Safe reference counting cannot be implemented as a library

rsw0x via Digitalmars-d digitalmars-d at puremagic.com
Sun Nov 1 14:52:48 PST 2015


On Sunday, 1 November 2015 at 22:36:46 UTC, Andrei Alexandrescu 
wrote:
> On 11/01/2015 03:51 PM, Martin Nowak wrote:
>> On 10/27/2015 01:27 PM, Andrei Alexandrescu wrote:
>>> Unrelated, and a foreshadowing of the discussion on the 
>>> lifetime mailing
>>> list: the compiler has ample opportunity to fuse incs/decs 
>>> together, so
>>> the signatures of these functions is:
>>>
>>> void opInc(uint delta);
>>> void opDec(uint delta);
>>
>> Any hint/numbers showing that this is actually useful?
>
> Would be great to collect some, and generally get rigorous 
> about the whole approach.
>
>> Implementing such a cross statement optimization is quite some 
>> work. If
>> this occurs often enough (in particular for shared classes 
>> with atomic
>> ref counting) it might be worth the effort.
>
> Most reference counting techniques revolve around reducing 
> mutation of the reference count. See e.g. 
> https://users.cecs.anu.edu.au/~steveb/downloads/pdf/rc-ismm-2012.pdf.
>
> So we need to show that many refcount updates take it from 1 to 
> larger than 1 and back.

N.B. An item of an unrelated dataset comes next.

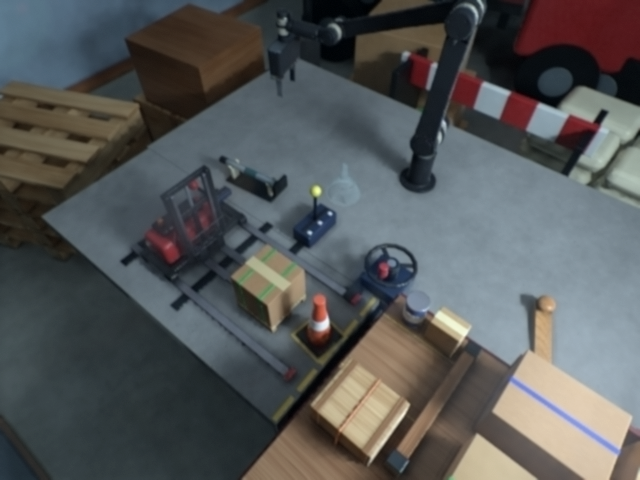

According to 
> https://users.cecs.anu.edu.au/~steveb/downloads/pdf/rc-ismm-2012.pdf, many objects have a reference count of just one; the "eclipse" benchmark has 31.8% objects with a refcount greater than 1.
>
>
> Andrei

That paper is assuming that you take Java(a language that does 
*not* have allocation patterns like D such as favoring data on 
the stack, tightly packed arrays of data, and immutability) rip 
out its GC, and replace it with a RC-based GC with no concept of 
unique ownership - no?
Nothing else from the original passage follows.